Creato il 09 novembre 2013 da Rosebudgiornalismo @RosebudGiornali

465px-JohnLockedi Salvatore Daniele. E’ possibile valutare oggettivamente il livello di conoscenza di un soggetto? In linea di principio, la risposta è affermativa.


Cominciamo col definire operativamente la conoscenza come la capacità di formulare o riconoscere proposizioni vere di un dato universo di discorso. Per ‘proposizione’ intendiamo un’asserzione dotata di senso, oggetto, dunque, di comprensione per chi la formula o la riconosce come vera. Possiamo calcolare, allora, la percentuale di tali proposizioni su un insieme scelto come campione rappresentativo dell’universo in questione e stabilire un ranking (gradiente) di valori percentuali che rappresentino i vari livelli di conoscenza, per esempio da ‘insoddisfacente’ ad ‘ottimo’. Ossia, in altre parole, possiamo valutare le conoscenze di un soggetto in base alle risposte esatte date ai quesiti posti da un questionario. Non esclusivamente in base al loro numero ‘grezzo’, perché potremmo anche attribuire ad alcune risposte un ‘peso’ diverso, maggiore o minore:rationes non modo sunt numerandae, sed etiam ponderandae. Come e chi definisce un campione rappresentativo? E’ un problema importante in un’ottica di ‘oggettività’, ma si può rispondere: coloro che sono istituzionalmente esperti in materia. L’elaborazione dei dati, inoltre, dovrà essere conforme alle regole procedurali della statistica. Anche questo problema, non meno importante, può essere risolto dai competenti del settore.
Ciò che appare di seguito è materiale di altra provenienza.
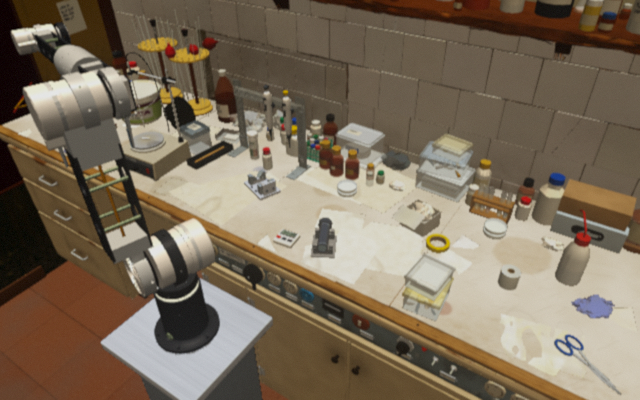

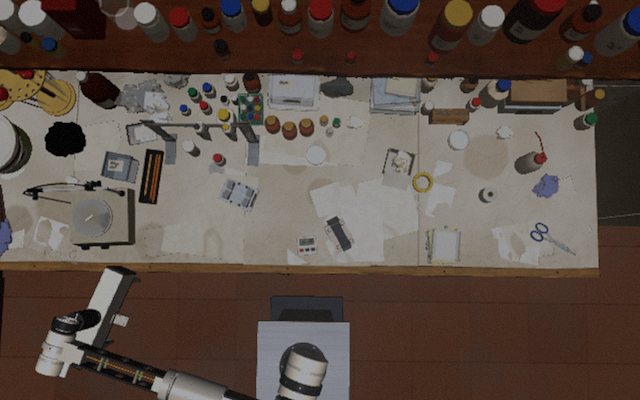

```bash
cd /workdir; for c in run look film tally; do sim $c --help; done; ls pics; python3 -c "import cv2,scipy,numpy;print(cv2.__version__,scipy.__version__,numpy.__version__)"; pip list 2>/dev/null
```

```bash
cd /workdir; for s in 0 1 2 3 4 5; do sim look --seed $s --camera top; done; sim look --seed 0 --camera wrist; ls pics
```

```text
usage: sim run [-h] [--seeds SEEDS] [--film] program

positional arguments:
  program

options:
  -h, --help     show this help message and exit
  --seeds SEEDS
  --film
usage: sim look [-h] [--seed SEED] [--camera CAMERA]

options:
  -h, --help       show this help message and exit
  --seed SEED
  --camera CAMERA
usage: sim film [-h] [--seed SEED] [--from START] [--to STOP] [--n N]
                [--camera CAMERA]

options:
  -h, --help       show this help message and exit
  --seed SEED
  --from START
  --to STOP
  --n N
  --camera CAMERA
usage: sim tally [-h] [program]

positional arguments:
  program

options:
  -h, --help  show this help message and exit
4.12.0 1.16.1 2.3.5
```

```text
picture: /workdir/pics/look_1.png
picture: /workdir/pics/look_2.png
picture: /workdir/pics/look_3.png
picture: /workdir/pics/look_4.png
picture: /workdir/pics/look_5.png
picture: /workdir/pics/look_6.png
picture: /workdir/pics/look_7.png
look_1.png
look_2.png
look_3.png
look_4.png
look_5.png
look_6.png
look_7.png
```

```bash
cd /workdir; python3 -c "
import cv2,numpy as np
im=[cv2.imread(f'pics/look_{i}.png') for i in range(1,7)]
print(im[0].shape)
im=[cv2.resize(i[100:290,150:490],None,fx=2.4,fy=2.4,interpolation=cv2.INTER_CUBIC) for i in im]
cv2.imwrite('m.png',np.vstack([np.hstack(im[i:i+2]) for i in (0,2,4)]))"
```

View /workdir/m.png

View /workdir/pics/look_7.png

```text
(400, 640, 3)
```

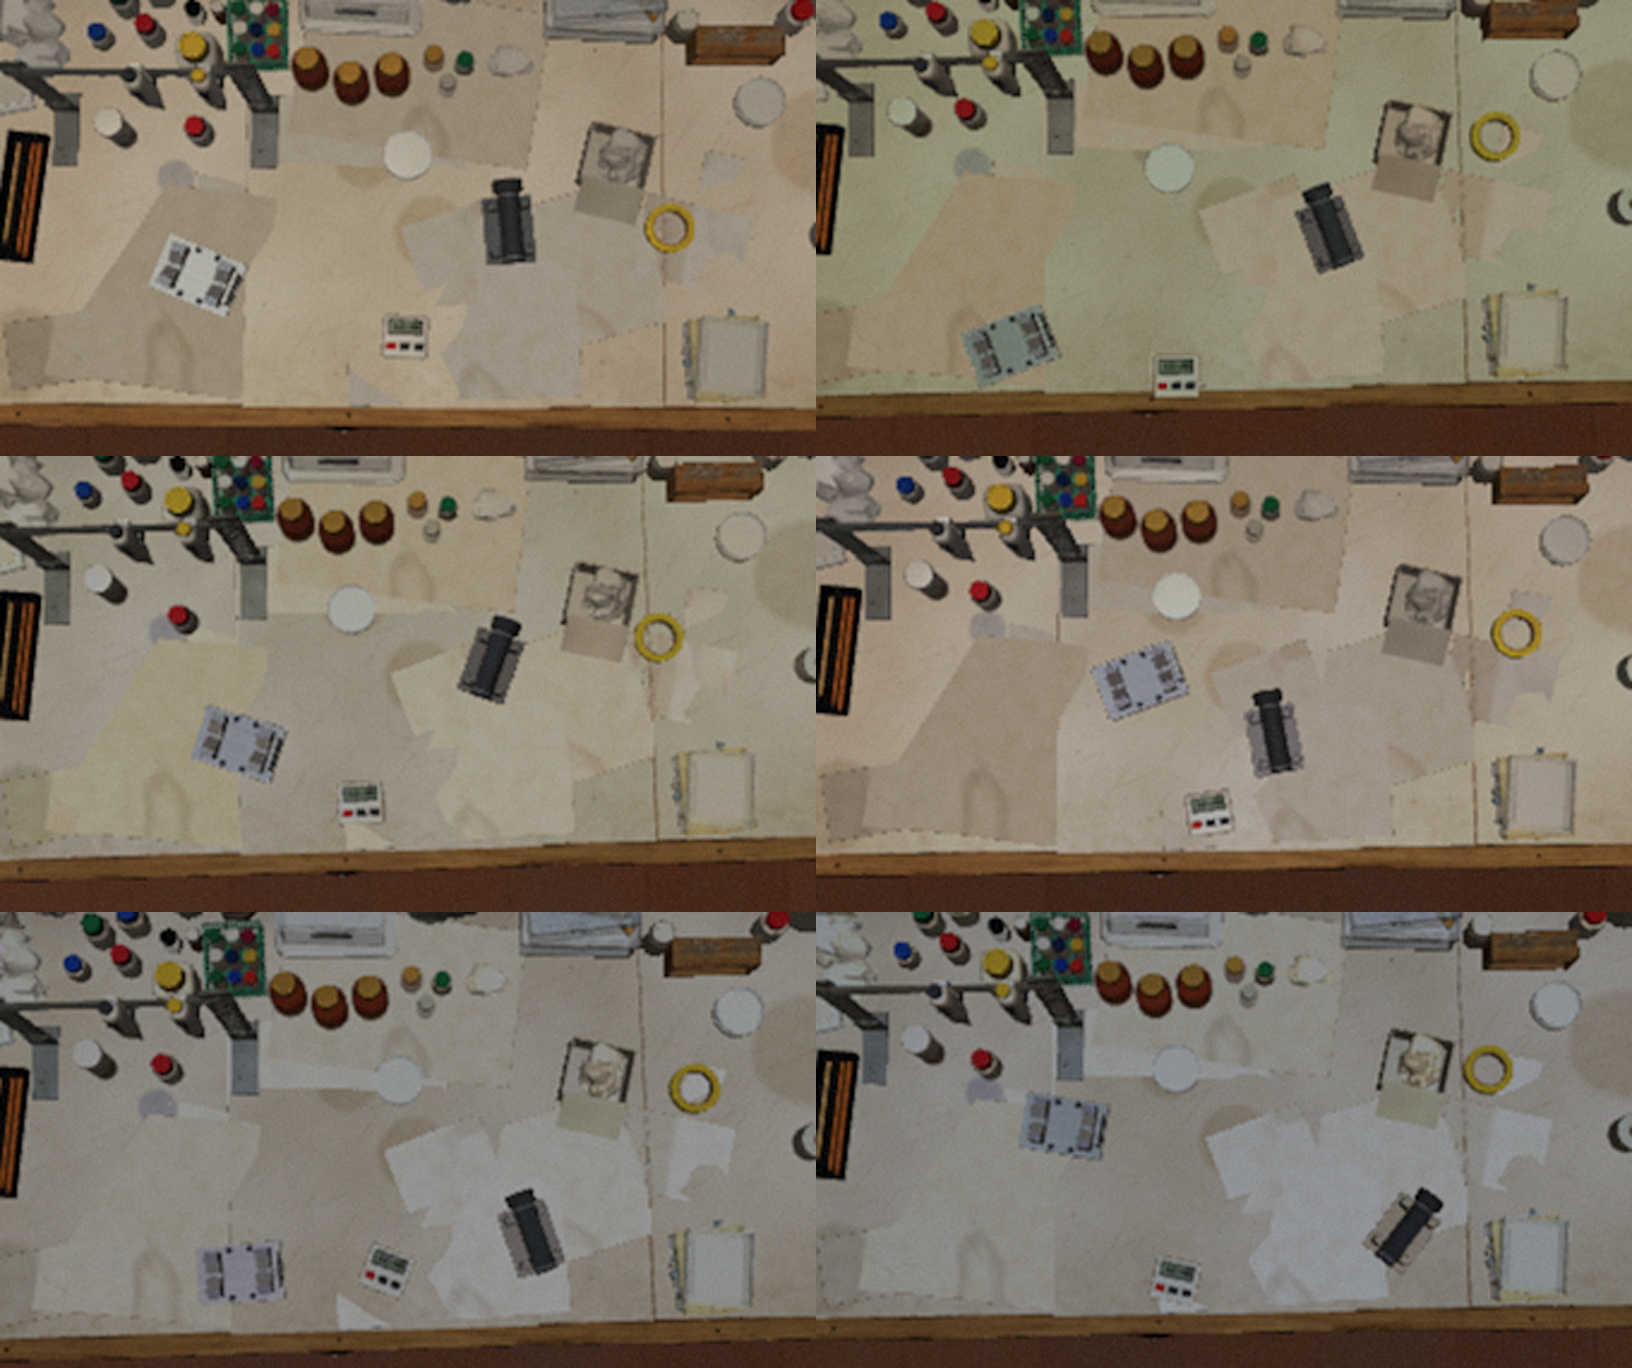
Proviamo ad eseguire una sorta di ‘esperimento quasi-mentale’e costruiamo un ipotetico questionario con le relative risposte alle domande formulate. Sia i quesiti che le soluzioni valgono come modelli.[1]
Consideriamo l’universo di discorso Usf ‘storia della filosofia’.
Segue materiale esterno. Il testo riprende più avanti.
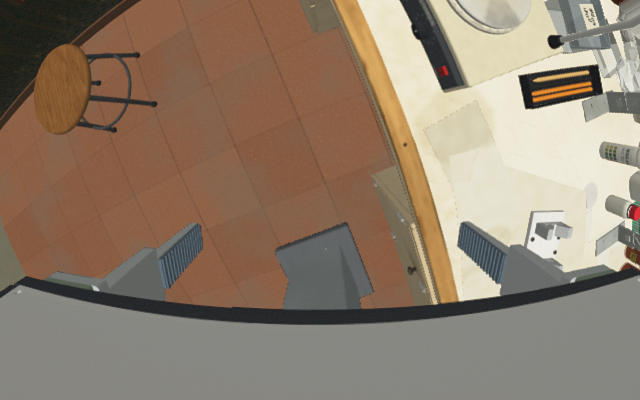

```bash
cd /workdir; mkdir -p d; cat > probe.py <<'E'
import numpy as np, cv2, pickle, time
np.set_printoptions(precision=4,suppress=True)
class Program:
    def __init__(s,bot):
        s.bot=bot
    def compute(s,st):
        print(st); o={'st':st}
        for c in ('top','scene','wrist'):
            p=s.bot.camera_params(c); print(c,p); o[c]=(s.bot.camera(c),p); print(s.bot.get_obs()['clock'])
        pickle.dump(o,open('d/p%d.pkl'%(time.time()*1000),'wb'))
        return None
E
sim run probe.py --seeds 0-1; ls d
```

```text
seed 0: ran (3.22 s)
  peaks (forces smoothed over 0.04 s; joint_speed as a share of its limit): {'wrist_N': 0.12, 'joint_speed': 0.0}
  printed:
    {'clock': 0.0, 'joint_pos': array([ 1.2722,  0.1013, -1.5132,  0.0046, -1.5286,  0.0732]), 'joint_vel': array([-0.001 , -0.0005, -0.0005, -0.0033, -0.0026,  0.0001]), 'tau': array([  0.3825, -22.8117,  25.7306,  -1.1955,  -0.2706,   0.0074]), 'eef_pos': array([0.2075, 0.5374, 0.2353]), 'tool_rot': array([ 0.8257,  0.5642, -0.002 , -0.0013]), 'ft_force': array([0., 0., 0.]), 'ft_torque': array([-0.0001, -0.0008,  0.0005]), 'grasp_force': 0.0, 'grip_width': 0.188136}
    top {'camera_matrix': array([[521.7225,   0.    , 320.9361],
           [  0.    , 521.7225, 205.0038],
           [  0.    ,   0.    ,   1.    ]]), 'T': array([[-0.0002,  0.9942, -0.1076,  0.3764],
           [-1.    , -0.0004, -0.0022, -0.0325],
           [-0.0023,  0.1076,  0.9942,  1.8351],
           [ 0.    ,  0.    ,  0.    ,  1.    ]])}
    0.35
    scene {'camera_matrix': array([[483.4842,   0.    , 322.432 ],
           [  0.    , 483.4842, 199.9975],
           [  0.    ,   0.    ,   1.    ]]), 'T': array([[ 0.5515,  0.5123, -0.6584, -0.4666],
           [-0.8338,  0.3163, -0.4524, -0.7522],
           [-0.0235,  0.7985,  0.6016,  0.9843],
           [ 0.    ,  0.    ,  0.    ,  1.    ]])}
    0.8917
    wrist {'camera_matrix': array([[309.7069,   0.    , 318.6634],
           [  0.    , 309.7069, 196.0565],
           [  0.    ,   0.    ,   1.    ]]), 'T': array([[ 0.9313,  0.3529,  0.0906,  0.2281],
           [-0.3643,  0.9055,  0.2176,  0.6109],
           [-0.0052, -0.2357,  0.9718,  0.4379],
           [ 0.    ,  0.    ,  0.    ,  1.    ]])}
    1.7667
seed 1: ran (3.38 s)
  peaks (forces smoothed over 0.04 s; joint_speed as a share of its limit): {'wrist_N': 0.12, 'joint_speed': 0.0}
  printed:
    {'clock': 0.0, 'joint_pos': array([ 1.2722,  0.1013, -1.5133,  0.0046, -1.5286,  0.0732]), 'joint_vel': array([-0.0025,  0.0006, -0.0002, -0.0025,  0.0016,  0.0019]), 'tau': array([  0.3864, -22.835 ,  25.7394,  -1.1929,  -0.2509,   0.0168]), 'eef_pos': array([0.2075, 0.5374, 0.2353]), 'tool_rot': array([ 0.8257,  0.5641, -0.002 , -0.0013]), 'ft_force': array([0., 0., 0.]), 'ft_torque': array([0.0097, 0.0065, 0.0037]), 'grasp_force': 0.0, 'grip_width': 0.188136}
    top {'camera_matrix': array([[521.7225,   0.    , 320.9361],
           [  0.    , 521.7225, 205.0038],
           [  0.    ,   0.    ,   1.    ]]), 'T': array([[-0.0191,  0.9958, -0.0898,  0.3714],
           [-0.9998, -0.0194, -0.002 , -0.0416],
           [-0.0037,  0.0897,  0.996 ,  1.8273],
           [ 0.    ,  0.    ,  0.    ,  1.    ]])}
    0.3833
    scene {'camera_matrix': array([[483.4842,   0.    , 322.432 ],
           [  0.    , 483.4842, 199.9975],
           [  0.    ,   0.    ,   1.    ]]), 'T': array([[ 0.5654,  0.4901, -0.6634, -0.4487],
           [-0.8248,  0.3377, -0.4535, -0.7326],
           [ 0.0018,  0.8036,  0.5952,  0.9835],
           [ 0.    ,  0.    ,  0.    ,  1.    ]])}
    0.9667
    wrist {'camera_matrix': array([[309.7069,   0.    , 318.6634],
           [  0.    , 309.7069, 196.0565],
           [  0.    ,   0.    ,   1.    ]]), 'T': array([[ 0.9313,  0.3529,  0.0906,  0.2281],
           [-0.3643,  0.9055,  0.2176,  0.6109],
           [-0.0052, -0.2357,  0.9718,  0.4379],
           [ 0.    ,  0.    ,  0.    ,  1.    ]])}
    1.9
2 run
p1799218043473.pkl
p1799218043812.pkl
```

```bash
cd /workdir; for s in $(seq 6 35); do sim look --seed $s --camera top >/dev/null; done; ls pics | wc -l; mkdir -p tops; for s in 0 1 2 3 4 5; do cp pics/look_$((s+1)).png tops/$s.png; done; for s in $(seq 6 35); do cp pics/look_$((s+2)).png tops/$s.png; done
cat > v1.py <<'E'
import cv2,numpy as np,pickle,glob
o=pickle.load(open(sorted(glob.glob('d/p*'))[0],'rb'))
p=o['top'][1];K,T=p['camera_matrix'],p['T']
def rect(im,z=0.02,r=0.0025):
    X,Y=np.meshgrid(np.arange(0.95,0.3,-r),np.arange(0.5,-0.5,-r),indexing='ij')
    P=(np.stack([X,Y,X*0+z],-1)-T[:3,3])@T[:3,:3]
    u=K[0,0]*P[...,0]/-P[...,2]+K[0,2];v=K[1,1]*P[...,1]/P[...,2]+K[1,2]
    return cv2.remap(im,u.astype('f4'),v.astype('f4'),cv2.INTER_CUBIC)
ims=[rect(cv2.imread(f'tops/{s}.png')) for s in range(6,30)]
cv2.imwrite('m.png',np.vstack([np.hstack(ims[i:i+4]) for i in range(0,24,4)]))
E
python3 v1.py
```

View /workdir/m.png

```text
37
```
D1:“Chi è l’autore del Saggio sull’intelletto umano e in che anno l’opera fu pubblicata?”
R1:“L’autore è John Locke e l’opera venne edita nel 1690.”
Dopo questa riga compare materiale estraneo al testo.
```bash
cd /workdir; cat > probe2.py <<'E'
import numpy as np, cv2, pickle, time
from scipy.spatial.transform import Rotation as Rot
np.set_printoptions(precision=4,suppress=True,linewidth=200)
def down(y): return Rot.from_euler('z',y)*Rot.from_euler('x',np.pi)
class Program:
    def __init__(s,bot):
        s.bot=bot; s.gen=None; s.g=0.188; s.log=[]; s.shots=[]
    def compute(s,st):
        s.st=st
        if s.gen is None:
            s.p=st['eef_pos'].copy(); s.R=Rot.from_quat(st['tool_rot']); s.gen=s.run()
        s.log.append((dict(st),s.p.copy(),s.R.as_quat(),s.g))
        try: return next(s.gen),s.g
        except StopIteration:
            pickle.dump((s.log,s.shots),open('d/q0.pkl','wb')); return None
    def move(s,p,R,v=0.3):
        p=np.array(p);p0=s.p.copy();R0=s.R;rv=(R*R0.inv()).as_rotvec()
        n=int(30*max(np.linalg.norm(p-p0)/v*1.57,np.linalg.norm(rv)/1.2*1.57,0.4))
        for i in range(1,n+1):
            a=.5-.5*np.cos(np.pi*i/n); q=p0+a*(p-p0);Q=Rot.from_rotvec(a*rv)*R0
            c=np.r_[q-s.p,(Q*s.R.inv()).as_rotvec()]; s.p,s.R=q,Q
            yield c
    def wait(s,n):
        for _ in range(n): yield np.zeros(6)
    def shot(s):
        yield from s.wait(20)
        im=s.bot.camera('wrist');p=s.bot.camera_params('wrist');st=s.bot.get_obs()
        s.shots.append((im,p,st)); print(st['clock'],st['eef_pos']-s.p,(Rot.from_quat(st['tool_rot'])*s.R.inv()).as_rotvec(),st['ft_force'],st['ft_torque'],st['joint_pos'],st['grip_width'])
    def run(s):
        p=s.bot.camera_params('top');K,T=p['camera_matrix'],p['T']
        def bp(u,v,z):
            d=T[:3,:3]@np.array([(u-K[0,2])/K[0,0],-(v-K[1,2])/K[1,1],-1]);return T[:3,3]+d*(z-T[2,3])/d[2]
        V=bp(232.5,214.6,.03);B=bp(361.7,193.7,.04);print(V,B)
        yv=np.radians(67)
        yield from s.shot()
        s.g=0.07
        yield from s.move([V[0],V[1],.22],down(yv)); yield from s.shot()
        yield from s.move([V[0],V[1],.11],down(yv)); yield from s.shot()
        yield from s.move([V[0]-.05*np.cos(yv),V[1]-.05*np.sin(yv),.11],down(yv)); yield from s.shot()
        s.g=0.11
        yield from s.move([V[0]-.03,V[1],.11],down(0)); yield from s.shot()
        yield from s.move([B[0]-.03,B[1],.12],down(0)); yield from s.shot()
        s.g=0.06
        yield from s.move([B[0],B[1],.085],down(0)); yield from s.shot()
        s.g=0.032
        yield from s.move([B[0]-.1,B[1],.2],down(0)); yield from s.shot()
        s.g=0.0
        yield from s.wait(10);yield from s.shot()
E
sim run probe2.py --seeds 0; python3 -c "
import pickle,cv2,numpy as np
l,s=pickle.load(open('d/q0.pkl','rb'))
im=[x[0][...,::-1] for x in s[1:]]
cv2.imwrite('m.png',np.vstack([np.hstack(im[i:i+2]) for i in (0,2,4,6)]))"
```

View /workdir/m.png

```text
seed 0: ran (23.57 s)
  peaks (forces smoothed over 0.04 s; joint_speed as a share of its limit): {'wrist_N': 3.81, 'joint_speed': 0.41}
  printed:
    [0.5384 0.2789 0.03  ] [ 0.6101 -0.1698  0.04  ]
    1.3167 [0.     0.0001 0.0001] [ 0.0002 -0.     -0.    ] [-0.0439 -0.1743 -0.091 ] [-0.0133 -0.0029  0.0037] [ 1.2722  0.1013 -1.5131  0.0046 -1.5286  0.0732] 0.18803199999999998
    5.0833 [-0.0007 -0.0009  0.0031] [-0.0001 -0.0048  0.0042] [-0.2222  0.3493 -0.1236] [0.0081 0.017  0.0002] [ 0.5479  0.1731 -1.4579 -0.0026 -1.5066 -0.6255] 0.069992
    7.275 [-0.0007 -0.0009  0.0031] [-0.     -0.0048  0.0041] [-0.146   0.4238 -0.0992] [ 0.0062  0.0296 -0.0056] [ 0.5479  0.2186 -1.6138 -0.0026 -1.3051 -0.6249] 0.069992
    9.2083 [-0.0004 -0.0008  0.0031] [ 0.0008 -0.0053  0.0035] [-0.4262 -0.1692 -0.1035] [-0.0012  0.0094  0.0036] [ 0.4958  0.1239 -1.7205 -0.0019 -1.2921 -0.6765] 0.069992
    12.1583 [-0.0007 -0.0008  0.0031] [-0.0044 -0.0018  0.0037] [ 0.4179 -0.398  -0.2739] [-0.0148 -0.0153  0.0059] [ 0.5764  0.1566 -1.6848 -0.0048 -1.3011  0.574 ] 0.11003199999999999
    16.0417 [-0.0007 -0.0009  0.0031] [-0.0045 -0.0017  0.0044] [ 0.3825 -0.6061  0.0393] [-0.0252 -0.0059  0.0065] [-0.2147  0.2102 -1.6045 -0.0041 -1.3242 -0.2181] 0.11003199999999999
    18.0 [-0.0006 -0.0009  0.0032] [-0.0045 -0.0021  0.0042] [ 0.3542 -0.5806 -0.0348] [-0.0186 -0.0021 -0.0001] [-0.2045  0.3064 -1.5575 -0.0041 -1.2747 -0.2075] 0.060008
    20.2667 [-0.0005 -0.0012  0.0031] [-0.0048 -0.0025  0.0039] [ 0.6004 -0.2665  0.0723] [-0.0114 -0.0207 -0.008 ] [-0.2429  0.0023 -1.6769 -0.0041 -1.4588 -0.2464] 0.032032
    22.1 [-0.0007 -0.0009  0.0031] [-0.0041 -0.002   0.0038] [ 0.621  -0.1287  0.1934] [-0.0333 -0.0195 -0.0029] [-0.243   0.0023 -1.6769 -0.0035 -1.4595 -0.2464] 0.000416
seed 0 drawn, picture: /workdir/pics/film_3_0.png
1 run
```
D2:“Quali mali dell’animo umano cura il quadrifarmaco di Epicuro?”

R2:“Il timore degli dei, la paura della morte, l’angoscia di non poter raggiungere la felicità, la sofferenza per il male.”
D3:“Che cos’è lo spazio per Kant?”
R3a:“Per Kant lo spazio è la forma del senso esterno.”
R3b: “Per Kant lo spazio è la forma del senso esterno, cioè quella rappresentazione a priori che necessariamente sta a fondamento della percezione degli oggetti e del loro disporsi uno accanto agli altri.”
D4:“Qual è il principio fondamentale della filosofia di Popper?”
R4: “Il principio fondamentale della filosofia di Popper è la richiesta della falsificabilità delle asserzioni che pretendono di essere scientifiche.”
D5:“Socrate ritiene che nessuno compie il male…: l’azione ingiusta, infatti, è causata dall’…Questa dottrina è nota come…”
R5:“Socrate ritiene che nessuno compie il male volontariamente: l’azione ingiusta, infatti, é causata dall’ignoranza del vero bene. Questa dottrina è nota come intellettualismo etico.”
D6:“Cosa intende Spinoza con il termine ‘sostanza’?”
R6:“Per ‘sostanza’ Spinoza intende ciò che è in sé e per se stesso si concepisce, ossia ciò il cui concetto non ha bisogno di nessun altro concetto per essere formato.”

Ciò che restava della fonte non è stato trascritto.